Директор посмотрел на Ивана Степановича, на листок на пустынной поверхности стола и ничего не сказал, только еще больше набычился.

У Ивана Степановича вдруг мелькнула дикая мысль, что, может быть, директор и вправду надувной, как уверяли местные остряки, которые говорили, что видели ниппель у него на шее. Он с трудом удержался от того, чтобы сделать шаг к столу, перегнуться и пощупать Пантелеймона Романовича, хорошо ли накачан. Это же надо, какая чушь лезет в голову… Следовало, конечно, уйти, но Иван Степанович упустил момент, когда это было бы естественным, а сейчас неловкость приклеила его к полу, и он чувствовал себя глупо. Надо было обязательно что-то сказать, чтобы проткнуть дурацкое молчание, которое все раздувалось и раздувалось тягостным пузырем.

— Может быть, вы прочтете при мне? — наконец выдавил из себя Иван Степанович, как выдавливают из тюбика засохшую зубную пасту.

Директор взглянул исподлобья на посетителя, побарабанил пальцами сразу обеих рук по столу, мелодия угадывалась знакомая, и Иван Степанович вдруг подумал, что, может быть, псих-то как раз он, Иван Степанович, и что, может быть, это он только думает, что он в Доме ветеранов, может, он уже давно в психушке. Мысли эти его испугали, он не любил, когда мысли начинали забредать бог весть куда, и сделал несколько глубоких вдохов, чтобы успокоиться. Главное — насытить клетки кислородом, кислород — защита. Он окислит всякую дрань, что лезла в голову. В животе у него что-то забурчало, булькнуло, перелилось из одного сообщающегося сосуда в другой. Обычно Иван Степанович внимания на таинственную жизнь своих внутренностей не обращал, не до этого было, но сейчас ему вдруг показалось, что директор обязательно спросит его, что это такое.

И директор спросил неожиданно высоким голосом:

— Что это?

И от того, что он столь четко представил себе заранее вопрос, Иван Степанович испугался почему-то, растерялся.

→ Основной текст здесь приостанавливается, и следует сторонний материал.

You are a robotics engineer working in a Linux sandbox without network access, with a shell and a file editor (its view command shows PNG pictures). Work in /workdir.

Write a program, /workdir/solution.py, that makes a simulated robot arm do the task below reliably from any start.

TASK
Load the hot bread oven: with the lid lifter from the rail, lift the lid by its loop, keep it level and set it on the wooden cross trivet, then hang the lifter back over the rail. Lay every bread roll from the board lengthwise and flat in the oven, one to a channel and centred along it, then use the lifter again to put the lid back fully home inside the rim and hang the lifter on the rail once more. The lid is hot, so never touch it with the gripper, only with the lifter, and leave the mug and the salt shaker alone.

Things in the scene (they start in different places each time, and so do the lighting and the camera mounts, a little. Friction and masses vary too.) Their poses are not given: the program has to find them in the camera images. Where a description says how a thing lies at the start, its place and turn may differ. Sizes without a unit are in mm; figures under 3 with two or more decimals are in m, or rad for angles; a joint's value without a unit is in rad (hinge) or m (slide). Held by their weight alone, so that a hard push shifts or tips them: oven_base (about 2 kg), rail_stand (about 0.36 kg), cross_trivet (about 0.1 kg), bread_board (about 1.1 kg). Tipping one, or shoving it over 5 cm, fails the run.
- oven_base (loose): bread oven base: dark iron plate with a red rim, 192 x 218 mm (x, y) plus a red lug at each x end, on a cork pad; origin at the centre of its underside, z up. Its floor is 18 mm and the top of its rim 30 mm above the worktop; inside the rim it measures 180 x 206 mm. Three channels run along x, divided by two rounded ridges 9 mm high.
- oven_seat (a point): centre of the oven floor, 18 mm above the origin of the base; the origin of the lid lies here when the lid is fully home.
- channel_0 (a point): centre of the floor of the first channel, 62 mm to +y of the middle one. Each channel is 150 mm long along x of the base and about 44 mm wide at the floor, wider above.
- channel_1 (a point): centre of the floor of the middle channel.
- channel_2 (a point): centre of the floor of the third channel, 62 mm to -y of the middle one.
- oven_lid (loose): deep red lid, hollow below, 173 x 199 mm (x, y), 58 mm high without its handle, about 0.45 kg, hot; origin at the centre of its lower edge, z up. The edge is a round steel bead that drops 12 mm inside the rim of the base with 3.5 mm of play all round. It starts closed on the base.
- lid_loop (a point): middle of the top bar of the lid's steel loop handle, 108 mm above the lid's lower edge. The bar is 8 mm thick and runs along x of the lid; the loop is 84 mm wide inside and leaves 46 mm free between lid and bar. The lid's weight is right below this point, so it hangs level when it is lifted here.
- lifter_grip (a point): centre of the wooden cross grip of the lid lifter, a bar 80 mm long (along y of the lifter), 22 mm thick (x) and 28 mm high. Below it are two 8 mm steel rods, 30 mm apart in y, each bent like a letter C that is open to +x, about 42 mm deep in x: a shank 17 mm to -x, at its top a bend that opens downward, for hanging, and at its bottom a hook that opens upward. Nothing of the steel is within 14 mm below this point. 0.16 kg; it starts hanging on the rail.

— Это… — замялся он, — перистальтика у меня такая…

Пантелеймон Романович дико посмотрел на него, поднял заявление и потряс им в воздухе.

— Я про это.

— А… заявление.

— Я… изучу, — сказал директор и опустил глаза…

Юрий Анатольевич сказал старушке, которая испуганно смотрела на него, нервно теребя оборки на желтенькой блузке:

— Не волнуйтесь, Галина Дмитриевна. Маленькая тахикардийка, больше ничего. Торопится немножко сердечко, спешит, но мы его успокоим, вот попьете зги капельки, корвалол, и все будет в порядке.

— Благослови вас бог. — Старушка неловко перекрестила его, смутилась и добавила: — Вообще-то я не очень верующая, но как-то… — Она легко засмеялась и ушла.